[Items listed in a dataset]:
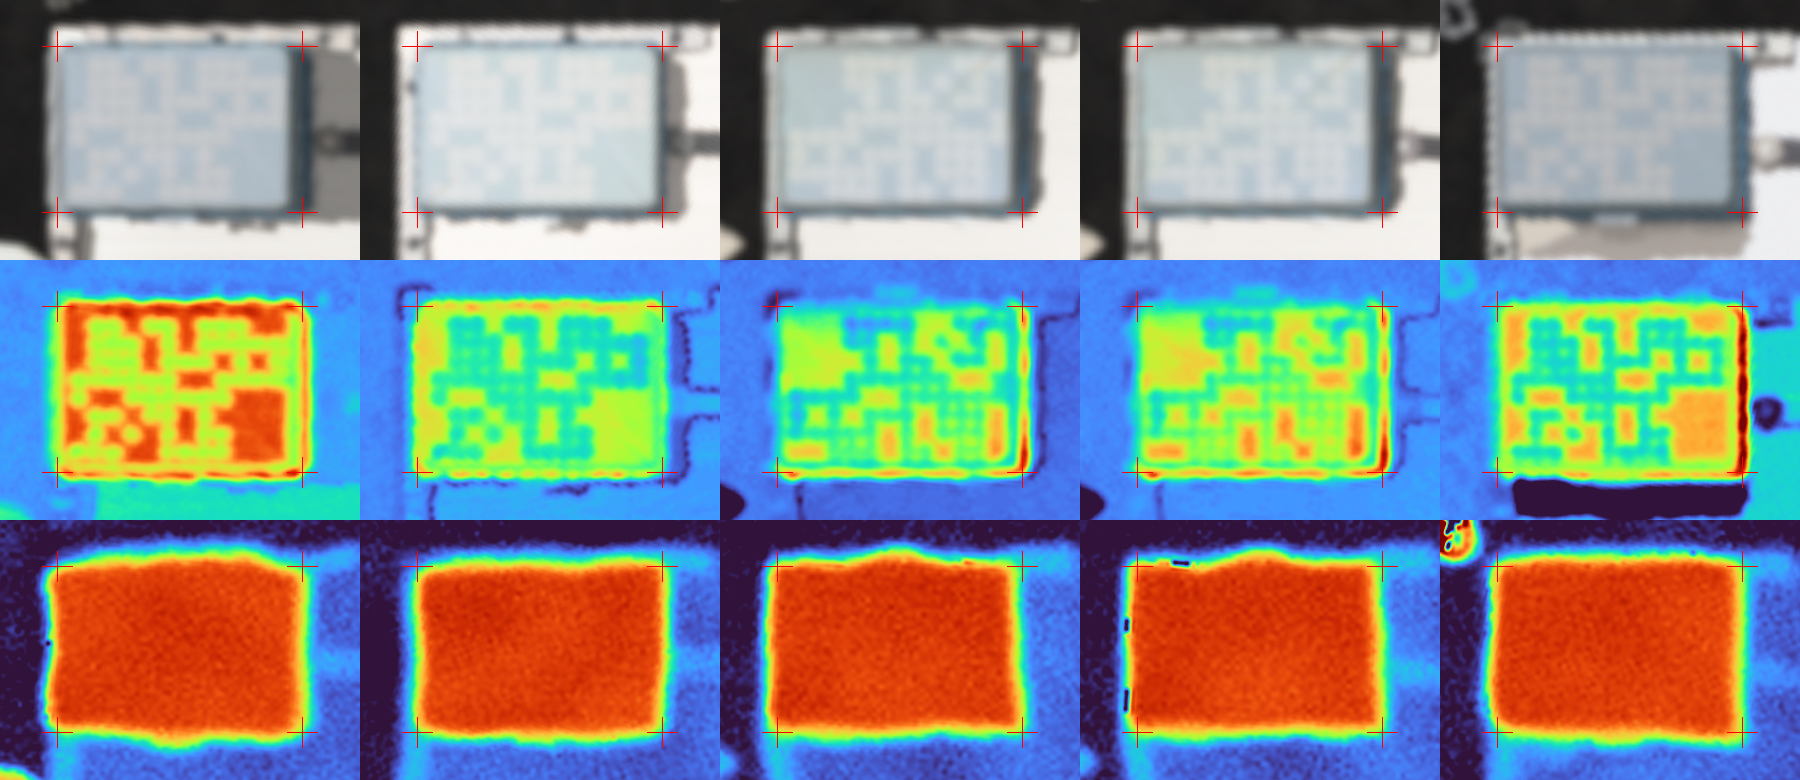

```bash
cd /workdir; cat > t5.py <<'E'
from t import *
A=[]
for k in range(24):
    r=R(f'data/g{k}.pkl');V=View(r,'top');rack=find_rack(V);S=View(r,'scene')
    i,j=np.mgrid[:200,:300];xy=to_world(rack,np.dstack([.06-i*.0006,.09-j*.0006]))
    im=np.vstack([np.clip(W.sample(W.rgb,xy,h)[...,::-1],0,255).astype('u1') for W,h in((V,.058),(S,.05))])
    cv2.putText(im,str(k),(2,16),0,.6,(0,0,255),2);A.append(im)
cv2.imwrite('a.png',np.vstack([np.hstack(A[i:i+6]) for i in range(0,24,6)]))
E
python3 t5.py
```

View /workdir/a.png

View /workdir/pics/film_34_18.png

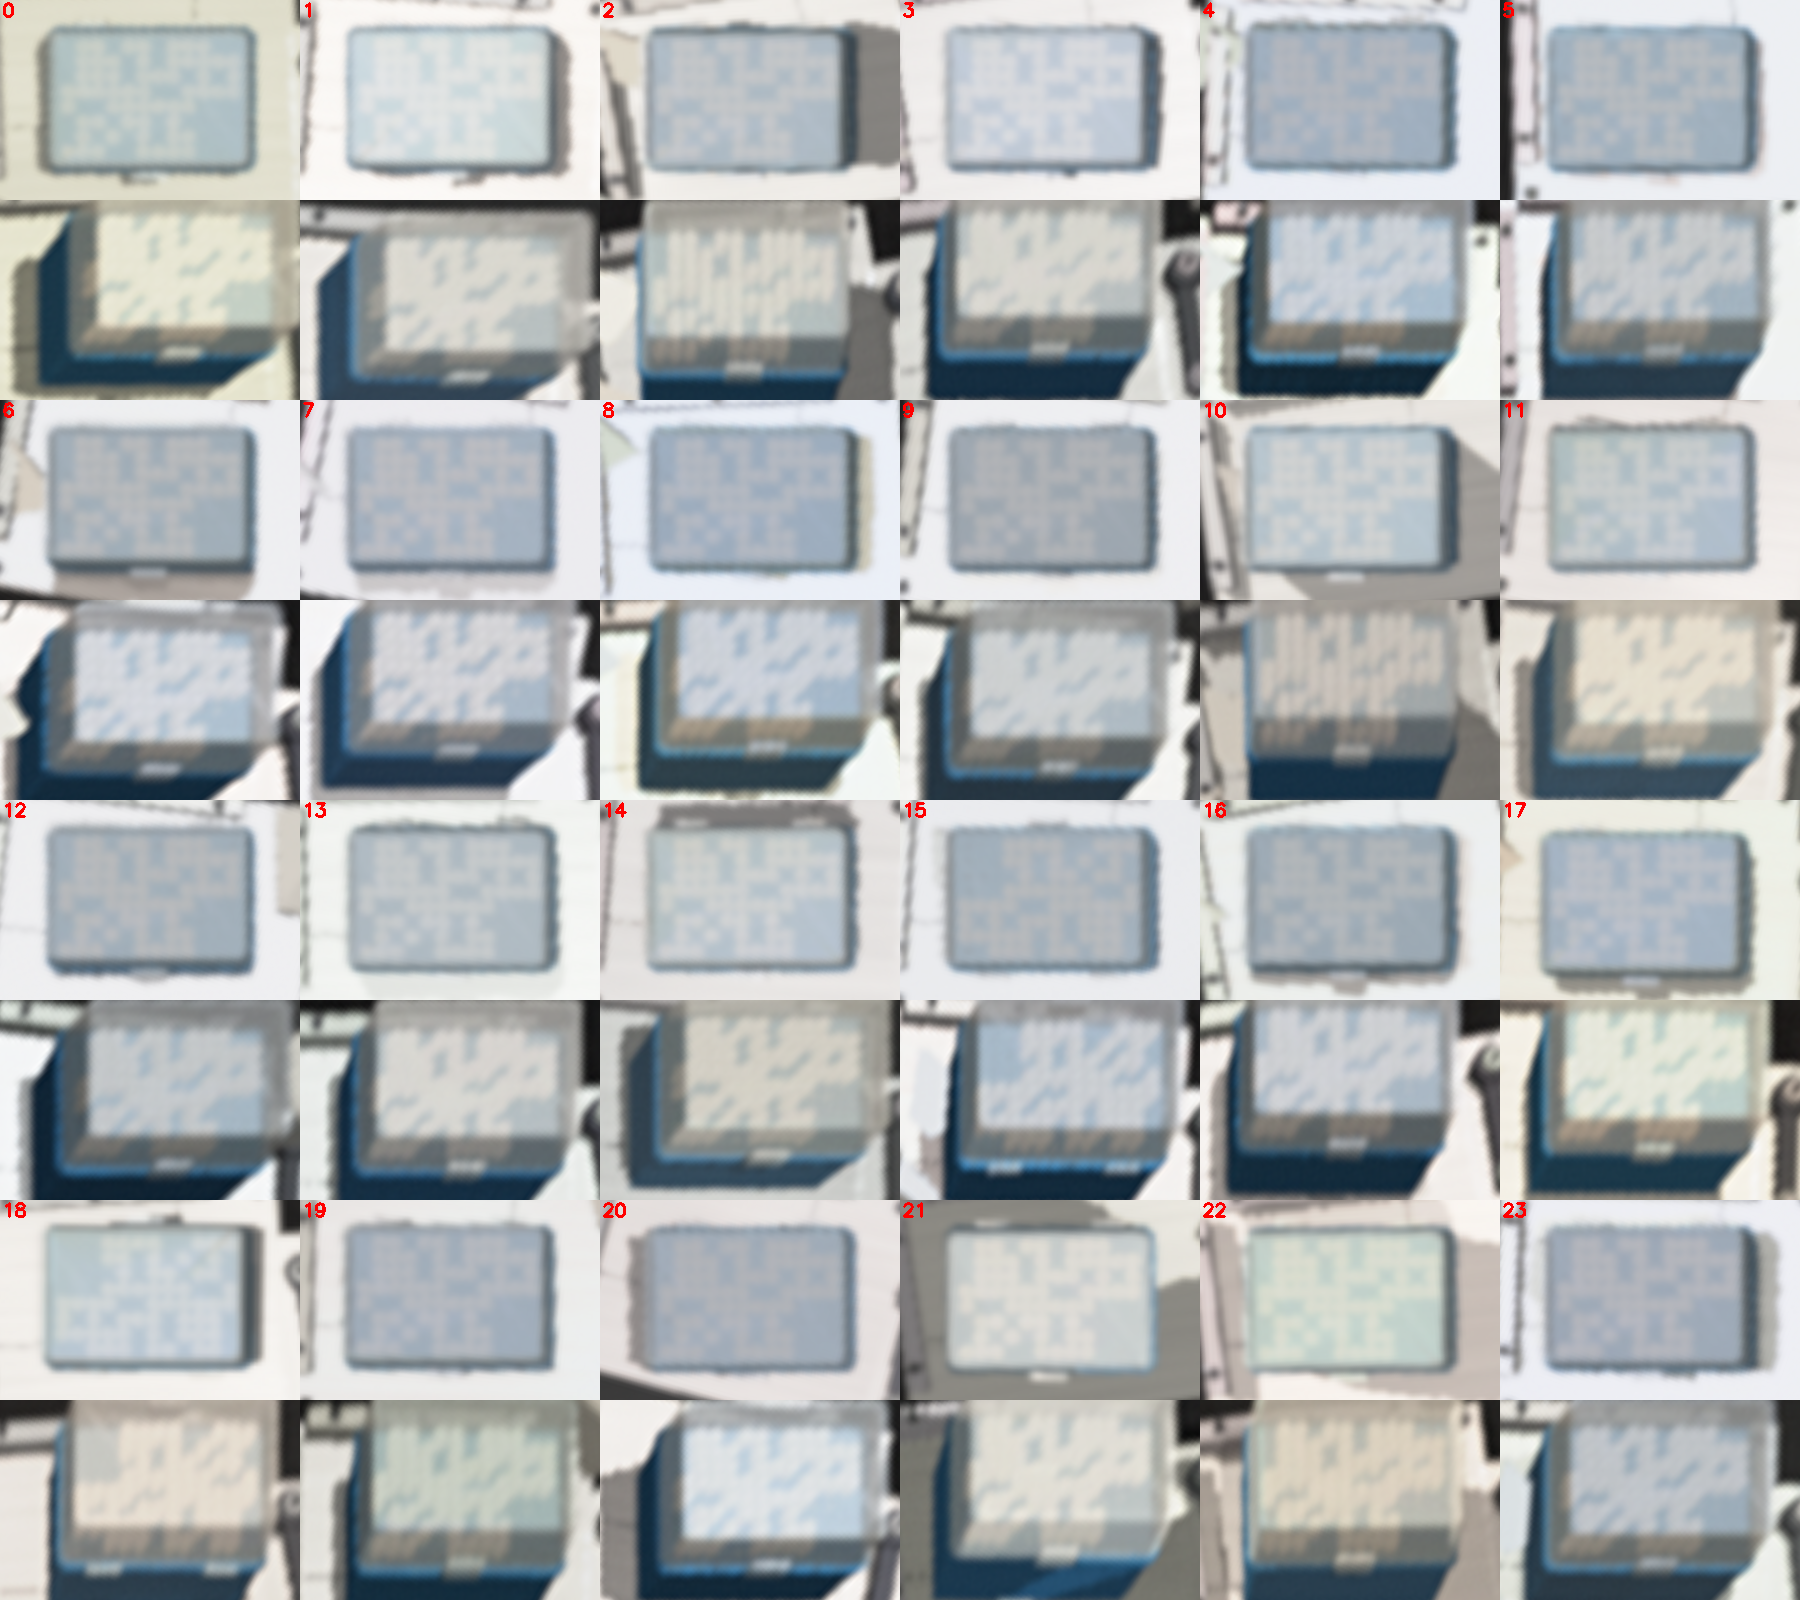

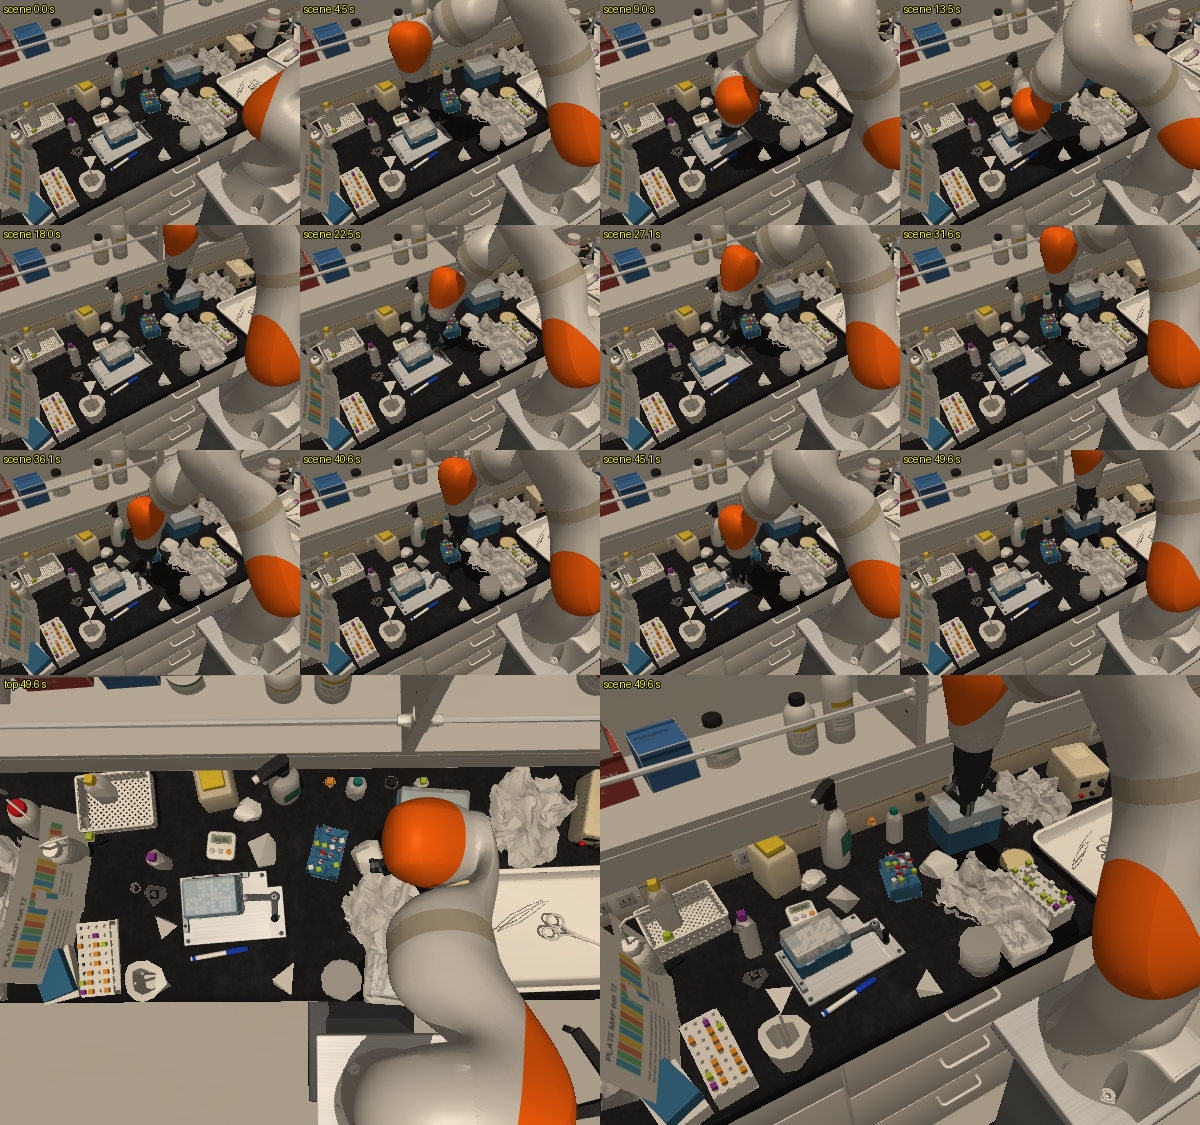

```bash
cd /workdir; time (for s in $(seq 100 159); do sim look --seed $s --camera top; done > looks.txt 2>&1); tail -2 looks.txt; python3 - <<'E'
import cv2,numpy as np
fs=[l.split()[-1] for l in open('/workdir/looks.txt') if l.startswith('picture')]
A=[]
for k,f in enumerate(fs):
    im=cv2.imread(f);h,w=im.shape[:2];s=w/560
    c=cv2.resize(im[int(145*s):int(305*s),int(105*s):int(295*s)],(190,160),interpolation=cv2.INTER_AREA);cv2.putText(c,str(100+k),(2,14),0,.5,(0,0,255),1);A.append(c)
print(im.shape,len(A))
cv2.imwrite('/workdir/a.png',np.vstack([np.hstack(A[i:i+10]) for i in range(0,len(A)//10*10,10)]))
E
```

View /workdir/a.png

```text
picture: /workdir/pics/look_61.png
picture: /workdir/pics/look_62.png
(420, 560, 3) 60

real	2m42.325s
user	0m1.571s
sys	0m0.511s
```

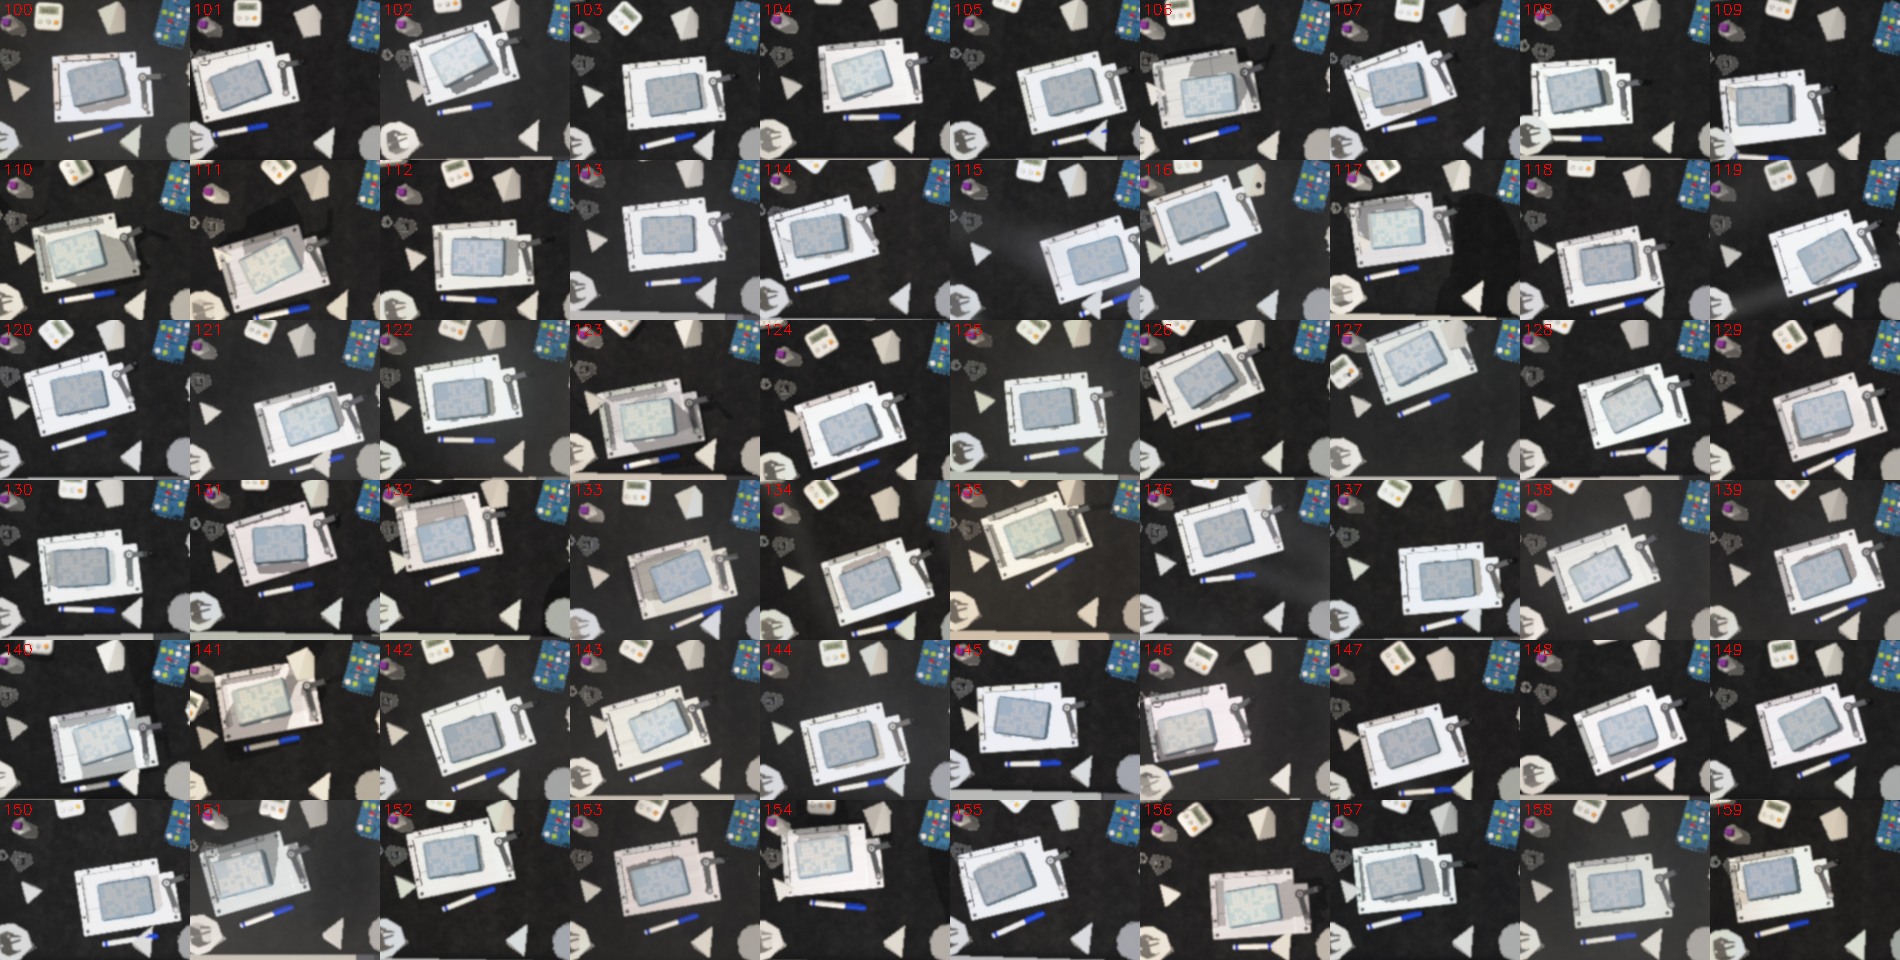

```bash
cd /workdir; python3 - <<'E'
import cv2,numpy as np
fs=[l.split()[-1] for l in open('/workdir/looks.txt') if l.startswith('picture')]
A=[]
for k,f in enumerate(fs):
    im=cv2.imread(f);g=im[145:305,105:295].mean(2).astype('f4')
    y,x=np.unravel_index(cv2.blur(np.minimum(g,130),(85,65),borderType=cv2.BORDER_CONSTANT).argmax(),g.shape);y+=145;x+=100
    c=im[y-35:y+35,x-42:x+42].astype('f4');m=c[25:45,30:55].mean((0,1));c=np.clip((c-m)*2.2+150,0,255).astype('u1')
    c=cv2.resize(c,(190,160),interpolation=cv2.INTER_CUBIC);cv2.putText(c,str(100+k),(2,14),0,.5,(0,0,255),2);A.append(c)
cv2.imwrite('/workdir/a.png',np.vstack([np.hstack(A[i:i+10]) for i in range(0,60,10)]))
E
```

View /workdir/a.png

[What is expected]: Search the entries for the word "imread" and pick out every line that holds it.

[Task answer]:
    im=cv2.imread(f);h,w=im.shape[:2];s=w/560
    im=cv2.imread(f);g=im[145:305,105:295].mean(2).astype('f4')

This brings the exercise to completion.